Common Cause v. Joseph Biden, Jr.
748 F.3d 1280
D.C. Cir.2014Background
- DREAM and DISCLOSE bills passed the House but stalled in the Senate; neither became law due to filibusters.
- Plaintiffs—House members, beneficiaries of the DREAM Act, and Common Cause—sued Vice President Biden and three Senate officers challenging Senate Rule XXII.
- District Court dismissed for lack of standing, finding no cognizable injury, improper causation, no redressability, and a nonjusticiable political question.
- Common Cause alleged Rule XXII prevents majority-rule legislation; asserted injury from inability to pass majority-supported bills.
- Court analyzes Speech or Debate Clause as potential bar; notes the clause protects Senate conduct but focuses on whether the defendants caused the injuries.
- Holding focuses on who Common Cause sued; injury attributed to the Senate as a whole (an absent third party), not the named defendants.
Issues
| Issue | Plaintiff's Argument | Defendant's Argument | Held |
|---|---|---|---|
| Do plaintiffs have standing to challenge Rule XXII? | Common Cause contends injury from cloture rule. | Defendants argue no concrete injury by the named defendants. | Common Cause lacks standing. |
| Does the Speech or Debate Clause bar the suit? | Clause immunizes legislative acts; targets non-Senate defendants may be distinct. | Clause may shield the named defendants from suit. | Issue unresolved for decision; court notes potential immunity but focuses on proper defendant. |
| Can the suit proceed against Senate officers rather than the Senate itself? | Powell allows challenging implementation by officers. | Officers' actions are not shown to cause the injury; proper defendant is the Senate. | Improper defendant; cannot establish causation. |
| Is the injury caused by an absent third party (the Senate) or by the named defendants? | Defendants caused the injuries through rule implementation. | Injury stems from Senate-wide action, not from defendants. | Injury attributable to absent third party; no jurisdiction. |
Key Cases Cited
- Powel v. McCormack, 395 U.S. 486 (1969) (standing when suing for implementational acts by officers)

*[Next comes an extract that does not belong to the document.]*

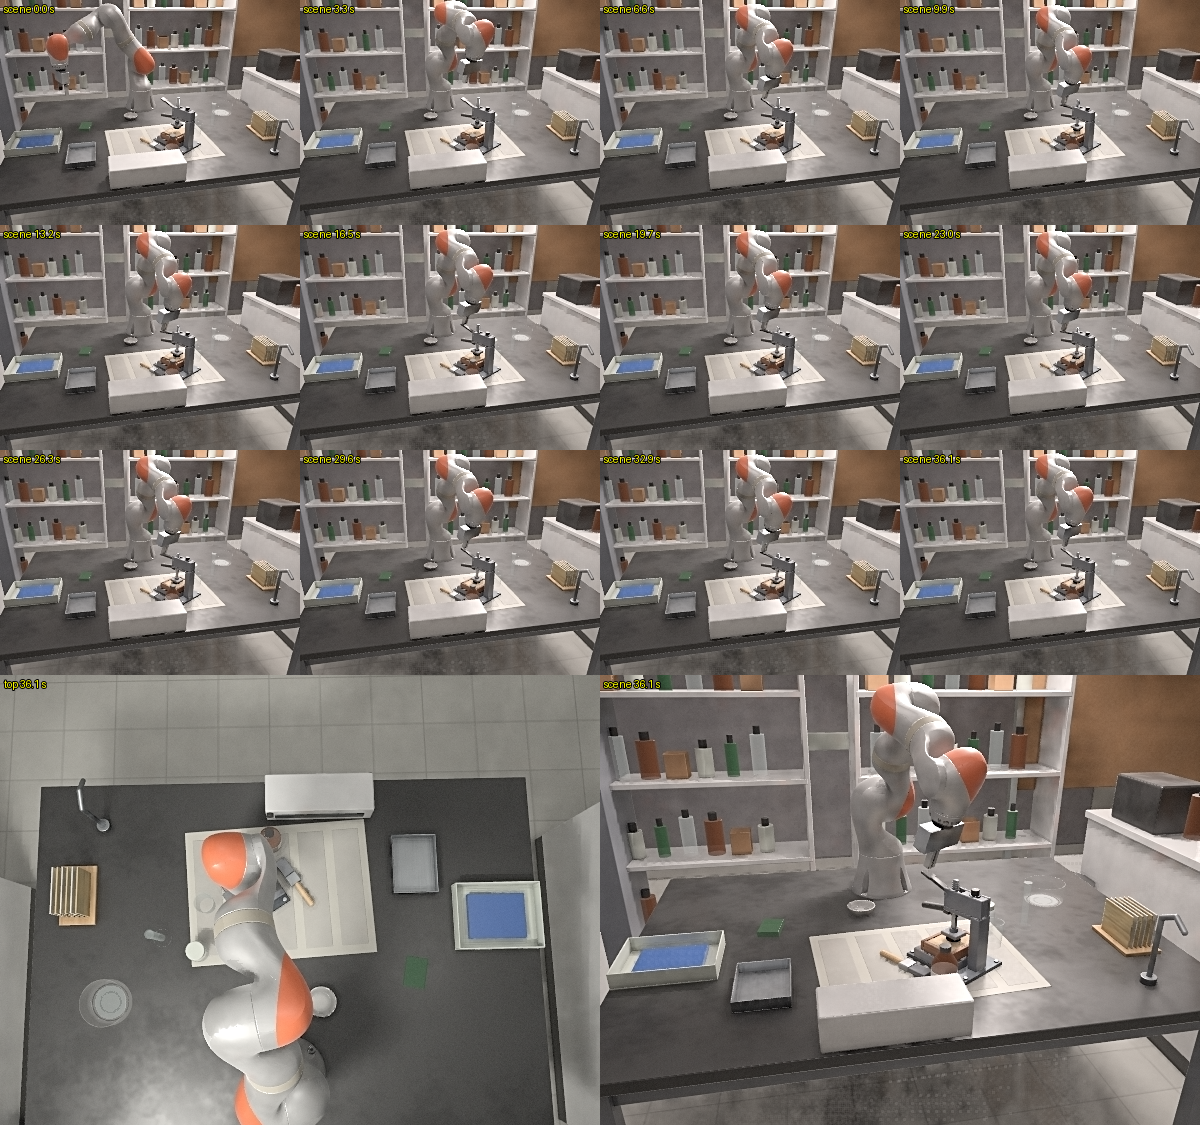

- Eastland v. U.S. Servicemen’s Fund, 421 U.S. 491 (1975) (Speech or Debate Clause protection for acts within legislative sphere)
- Dombrowski v. Eastland, 387 U.S. 82 (1967) (clause protects burden of defending self in litigation)
- Doe v. McMillan, 412 U.S. 306 (1973) (legislative process involved in defending actions under inquiry)
- Florida Audubon Society v. Bentsen, 94 F.3d 658 (D.C. Cir. 1996) (standing when injures attributed to legislative process and absent third party)
- Montana v. United States, 440 U.S. 147 (1979) (collateral estoppel concerns; limited relevance here but cited)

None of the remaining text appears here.